During a recent winter afternoon, fewer than two dozen visitors--nearly all of them white--walked through the mansion as tour guides explained how slaves built furniture and cooked meals for Jefferson and his guests at Monticello. Surveys commissioned by the estate show that African Americans account for less than 3% of all visitors.

Small as that number might be, it’s at least double the number who would have been at Monticello before officials began including slaves in their presentations, said Dianne Swann-Wright, who directs the estate’s oral history project.

“Many of us [African Americans] don’t want to talk about slavery because we see it as such a painful event,” she said, adding that tours conducted as recently as 1980 ignored slavery at Monticello. “We’re doing a disservice to our history and our ancestors when we refuse to look at how they lived every day.”

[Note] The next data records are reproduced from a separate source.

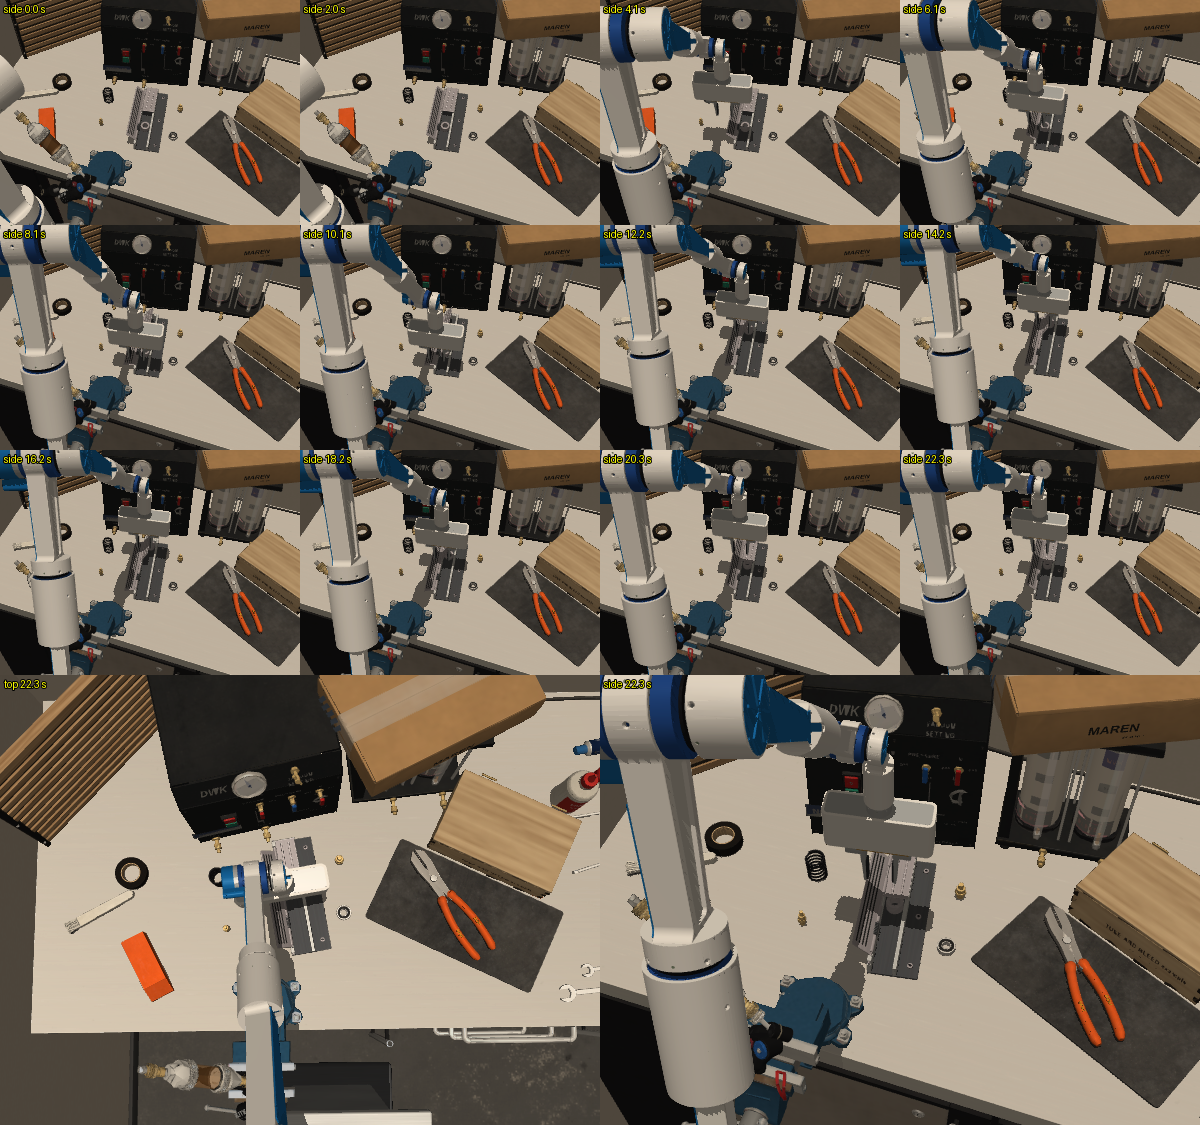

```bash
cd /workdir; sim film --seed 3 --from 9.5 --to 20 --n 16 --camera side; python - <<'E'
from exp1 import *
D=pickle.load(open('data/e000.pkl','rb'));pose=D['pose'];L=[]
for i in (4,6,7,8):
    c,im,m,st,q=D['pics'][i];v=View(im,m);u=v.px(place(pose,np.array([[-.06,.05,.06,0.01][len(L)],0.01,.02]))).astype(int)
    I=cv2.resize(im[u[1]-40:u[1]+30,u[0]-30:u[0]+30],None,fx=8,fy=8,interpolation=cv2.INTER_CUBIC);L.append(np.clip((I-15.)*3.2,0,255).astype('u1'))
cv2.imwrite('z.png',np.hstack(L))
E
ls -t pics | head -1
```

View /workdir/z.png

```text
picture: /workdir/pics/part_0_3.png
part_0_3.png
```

The work at Monticello is similar to efforts underway at other historic landmarks and tourist attractions. In most cases, curators say they want to present a more complete picture of history and use what they are learning about slavery to help black and white Americans see themselves as players in the nation’s story.

In recent years, officials at Colonial Williamsburg hired actors to reenact a slave auction, complete with black families being split and sold at market. Curators of the Library of Congress staged an exhibition of rare photographs of Southern plantation life with slaves working under the gun of a white overseer. Often, just discussion of these presentations draws fire from blacks. But officials say they will continue to press on because they know more about the history of slavery.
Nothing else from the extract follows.